Tip: For fast simulation, try using FastCS152RocketConfig. Simply replace
CONFIG=CS152RocketConfig in the make command with CONFIG=FastCS152RocketConfig.

How does performance and miss rate change when associativity is increased? Explain why higher associativity is or is not beneficial for this particular kernel.

Feedback Portion

In order to improve the labs for the next offering of this course, we would like your feedback. Please append your feedback to your individual report for the directed portion. These questions are also placed at the bottom of the open-ended part of the lab for your convenience.

  • How many hours did the directed portion take you?

  • How many hours did you spend on the open-ended portion?

  • Was this lab boring?

  • What did you learn?

  • Is there anything that you would change?

Feel free to write as much or as little as you prefer (a point will be deducted only if left completely empty).

Team Feedback

In addition to feedback on the lab itself, please answer a few questions about your team:

  • In one short paragraph, describe your contributions to the project.
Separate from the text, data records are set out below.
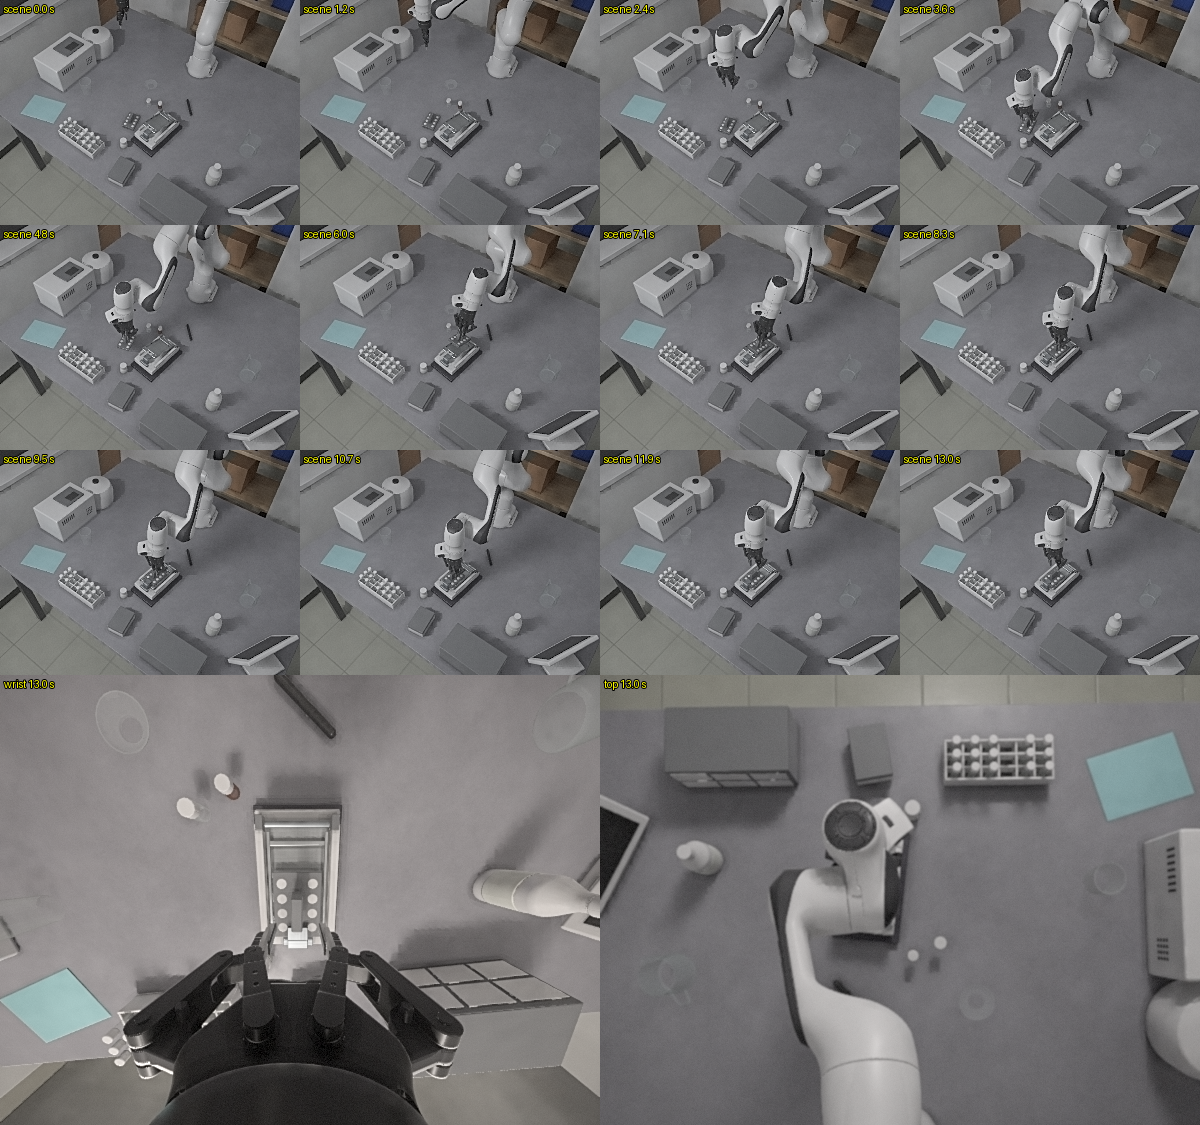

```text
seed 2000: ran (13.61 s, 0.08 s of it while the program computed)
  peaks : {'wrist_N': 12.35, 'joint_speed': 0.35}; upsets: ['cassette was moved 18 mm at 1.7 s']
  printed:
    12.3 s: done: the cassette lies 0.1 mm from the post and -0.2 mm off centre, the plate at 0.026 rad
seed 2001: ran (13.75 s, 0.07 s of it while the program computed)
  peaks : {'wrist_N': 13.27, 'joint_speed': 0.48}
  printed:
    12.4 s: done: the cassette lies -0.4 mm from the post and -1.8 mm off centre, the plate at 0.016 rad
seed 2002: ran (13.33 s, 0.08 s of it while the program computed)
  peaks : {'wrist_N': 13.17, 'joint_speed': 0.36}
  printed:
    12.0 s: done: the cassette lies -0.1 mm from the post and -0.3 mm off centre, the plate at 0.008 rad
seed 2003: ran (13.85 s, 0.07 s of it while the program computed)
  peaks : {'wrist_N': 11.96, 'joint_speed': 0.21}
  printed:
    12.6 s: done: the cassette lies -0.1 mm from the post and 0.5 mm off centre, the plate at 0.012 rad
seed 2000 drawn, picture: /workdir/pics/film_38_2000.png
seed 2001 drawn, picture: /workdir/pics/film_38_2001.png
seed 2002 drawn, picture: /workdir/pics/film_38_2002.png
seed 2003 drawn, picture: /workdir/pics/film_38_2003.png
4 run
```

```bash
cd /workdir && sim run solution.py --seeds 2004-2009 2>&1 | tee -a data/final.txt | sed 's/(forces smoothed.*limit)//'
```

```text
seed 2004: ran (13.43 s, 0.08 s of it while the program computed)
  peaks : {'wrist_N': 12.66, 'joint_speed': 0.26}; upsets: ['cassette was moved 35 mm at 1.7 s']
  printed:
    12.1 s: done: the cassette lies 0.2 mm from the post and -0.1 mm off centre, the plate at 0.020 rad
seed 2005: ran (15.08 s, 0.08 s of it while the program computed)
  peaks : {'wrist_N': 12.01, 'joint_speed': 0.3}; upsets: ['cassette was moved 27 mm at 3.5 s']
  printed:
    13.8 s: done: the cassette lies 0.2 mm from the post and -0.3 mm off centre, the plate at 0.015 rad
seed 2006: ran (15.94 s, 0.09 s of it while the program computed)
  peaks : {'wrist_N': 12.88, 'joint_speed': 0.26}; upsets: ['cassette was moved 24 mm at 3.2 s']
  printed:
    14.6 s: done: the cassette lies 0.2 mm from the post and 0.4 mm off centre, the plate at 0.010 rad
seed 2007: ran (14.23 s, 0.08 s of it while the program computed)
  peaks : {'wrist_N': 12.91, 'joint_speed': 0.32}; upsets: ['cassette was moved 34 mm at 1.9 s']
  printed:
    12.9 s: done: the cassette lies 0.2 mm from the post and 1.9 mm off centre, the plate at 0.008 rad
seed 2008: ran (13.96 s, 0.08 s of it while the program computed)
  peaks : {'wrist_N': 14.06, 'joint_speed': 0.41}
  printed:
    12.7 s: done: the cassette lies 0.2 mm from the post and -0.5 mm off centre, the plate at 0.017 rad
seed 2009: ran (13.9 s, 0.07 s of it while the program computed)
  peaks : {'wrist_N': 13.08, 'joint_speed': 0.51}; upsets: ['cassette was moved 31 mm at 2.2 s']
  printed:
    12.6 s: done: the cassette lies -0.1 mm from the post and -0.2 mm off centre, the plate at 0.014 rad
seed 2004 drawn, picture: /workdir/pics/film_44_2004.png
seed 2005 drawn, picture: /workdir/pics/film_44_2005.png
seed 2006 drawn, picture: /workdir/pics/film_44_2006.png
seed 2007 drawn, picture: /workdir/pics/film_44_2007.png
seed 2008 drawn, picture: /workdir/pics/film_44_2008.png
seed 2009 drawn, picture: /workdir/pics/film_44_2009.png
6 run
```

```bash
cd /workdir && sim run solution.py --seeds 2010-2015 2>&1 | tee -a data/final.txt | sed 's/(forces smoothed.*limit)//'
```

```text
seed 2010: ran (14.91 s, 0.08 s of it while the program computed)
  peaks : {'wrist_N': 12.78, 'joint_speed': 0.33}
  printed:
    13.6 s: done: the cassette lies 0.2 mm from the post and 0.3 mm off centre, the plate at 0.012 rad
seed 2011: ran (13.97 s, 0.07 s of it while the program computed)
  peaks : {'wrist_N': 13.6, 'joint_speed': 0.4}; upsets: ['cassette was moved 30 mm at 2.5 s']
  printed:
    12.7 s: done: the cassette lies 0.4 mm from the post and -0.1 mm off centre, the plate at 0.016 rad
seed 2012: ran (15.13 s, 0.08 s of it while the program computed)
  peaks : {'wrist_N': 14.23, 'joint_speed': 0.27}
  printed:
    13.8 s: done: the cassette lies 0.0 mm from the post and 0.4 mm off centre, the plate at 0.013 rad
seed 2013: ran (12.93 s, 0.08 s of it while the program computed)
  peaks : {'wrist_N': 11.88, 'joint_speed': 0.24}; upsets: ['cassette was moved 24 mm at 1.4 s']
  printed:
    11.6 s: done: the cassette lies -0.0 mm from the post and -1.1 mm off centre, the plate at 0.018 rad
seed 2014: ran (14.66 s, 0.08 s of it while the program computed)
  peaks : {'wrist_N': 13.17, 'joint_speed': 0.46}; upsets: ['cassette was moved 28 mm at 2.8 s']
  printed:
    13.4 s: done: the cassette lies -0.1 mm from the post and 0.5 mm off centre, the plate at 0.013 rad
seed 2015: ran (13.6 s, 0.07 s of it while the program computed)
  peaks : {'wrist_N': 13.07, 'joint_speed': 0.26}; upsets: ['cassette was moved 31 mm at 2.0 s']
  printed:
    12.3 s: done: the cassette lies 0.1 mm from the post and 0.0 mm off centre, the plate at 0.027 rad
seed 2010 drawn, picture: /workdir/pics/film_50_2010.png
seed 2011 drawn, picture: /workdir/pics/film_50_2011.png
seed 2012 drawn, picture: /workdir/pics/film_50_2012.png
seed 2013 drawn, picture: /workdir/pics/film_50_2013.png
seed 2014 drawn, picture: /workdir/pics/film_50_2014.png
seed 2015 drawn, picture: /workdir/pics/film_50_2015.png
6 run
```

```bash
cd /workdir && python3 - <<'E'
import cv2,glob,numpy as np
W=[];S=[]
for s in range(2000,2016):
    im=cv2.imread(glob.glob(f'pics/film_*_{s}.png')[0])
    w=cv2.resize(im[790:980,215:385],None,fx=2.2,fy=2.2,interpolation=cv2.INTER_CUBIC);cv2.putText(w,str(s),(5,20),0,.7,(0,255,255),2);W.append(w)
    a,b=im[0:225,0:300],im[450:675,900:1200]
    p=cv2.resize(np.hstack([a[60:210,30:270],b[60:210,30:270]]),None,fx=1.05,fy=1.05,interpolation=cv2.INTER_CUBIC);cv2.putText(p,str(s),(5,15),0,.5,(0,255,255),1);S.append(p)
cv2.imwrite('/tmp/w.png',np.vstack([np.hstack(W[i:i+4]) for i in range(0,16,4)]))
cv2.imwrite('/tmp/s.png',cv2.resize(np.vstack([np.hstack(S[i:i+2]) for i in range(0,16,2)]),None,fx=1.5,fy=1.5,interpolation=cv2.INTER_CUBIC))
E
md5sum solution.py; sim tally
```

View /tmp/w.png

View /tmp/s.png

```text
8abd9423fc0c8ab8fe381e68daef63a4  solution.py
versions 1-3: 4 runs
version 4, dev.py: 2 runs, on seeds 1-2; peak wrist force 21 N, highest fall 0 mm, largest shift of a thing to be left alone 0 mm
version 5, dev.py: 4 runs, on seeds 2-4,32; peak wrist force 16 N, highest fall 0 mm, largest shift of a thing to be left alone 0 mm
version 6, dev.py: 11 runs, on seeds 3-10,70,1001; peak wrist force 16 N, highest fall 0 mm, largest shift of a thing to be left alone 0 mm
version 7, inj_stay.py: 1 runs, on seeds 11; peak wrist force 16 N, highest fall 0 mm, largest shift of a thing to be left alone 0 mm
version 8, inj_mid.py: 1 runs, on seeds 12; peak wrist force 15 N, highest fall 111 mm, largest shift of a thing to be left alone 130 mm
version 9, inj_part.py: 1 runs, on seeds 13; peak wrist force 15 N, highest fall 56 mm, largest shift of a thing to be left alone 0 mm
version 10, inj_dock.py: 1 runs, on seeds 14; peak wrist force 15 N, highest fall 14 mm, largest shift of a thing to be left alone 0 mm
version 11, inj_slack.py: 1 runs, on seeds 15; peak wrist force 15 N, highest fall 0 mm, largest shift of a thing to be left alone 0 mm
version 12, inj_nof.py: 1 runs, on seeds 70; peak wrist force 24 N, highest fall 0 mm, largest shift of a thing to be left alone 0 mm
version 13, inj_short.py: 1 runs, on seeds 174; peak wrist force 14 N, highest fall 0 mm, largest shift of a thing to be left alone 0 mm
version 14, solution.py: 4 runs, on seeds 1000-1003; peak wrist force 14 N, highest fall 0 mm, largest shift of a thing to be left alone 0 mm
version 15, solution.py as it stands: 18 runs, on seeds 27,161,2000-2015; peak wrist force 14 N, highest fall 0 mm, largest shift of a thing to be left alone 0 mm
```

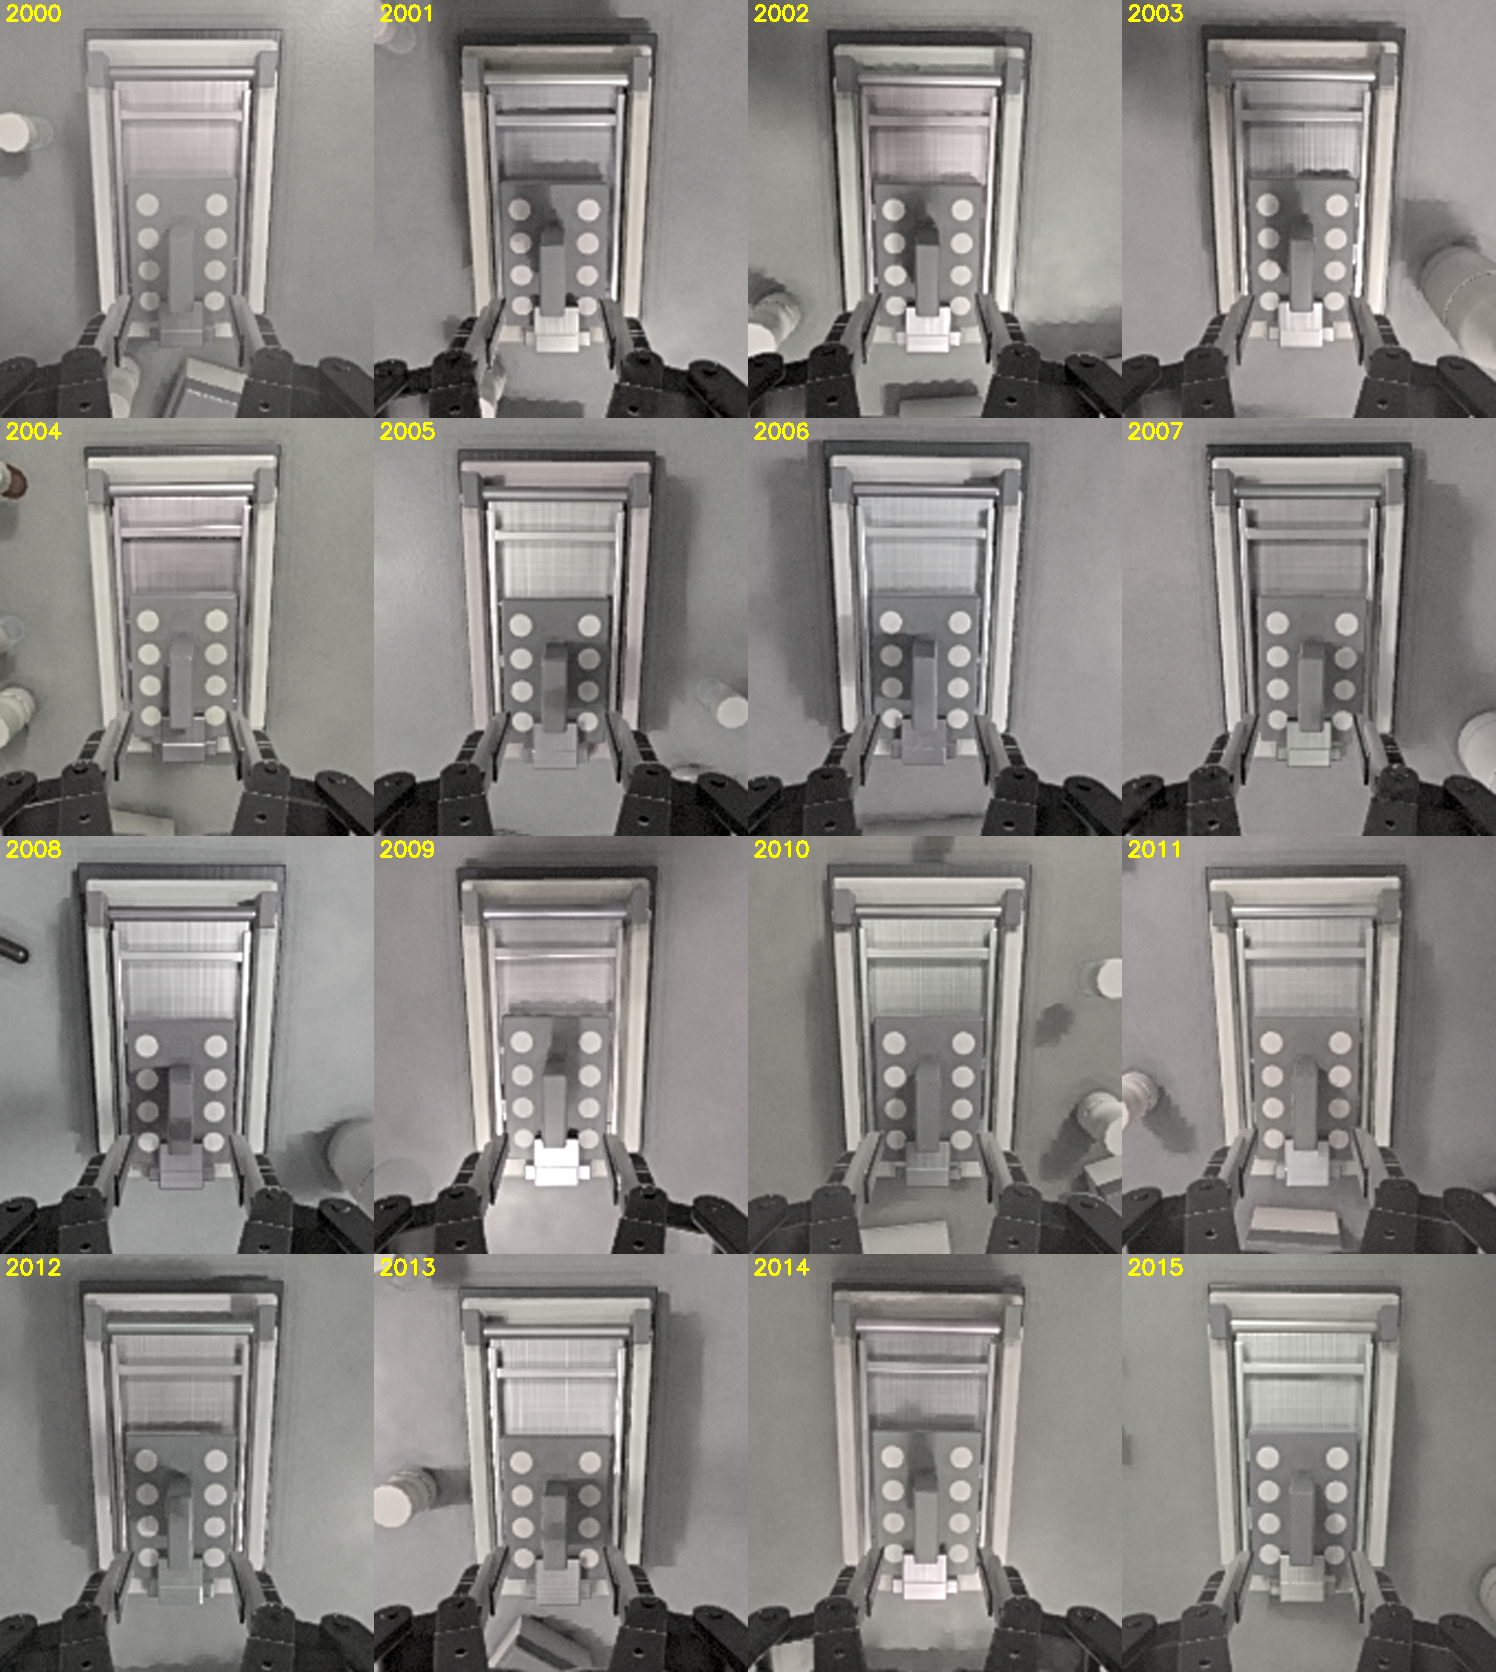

  • Describe the contribution of each of your team members.

  • Do you think that every member of the team contributed fairly? If not, why?

  1. Also known as RV64GC, with G (“general-purpose”) being the canonical shorthand for “IMAFD” 

  2. Although Rocket Chip can generate multi-core instances, this lab will feature only single-tile instances. 

  3. Note that in-flight and recently retired instructions may or may not be reflected when reading the performance counters. 

  4. These prints show signals from Rocket’s writeback stage each cycle; refer to line 980 of $ to identify each field.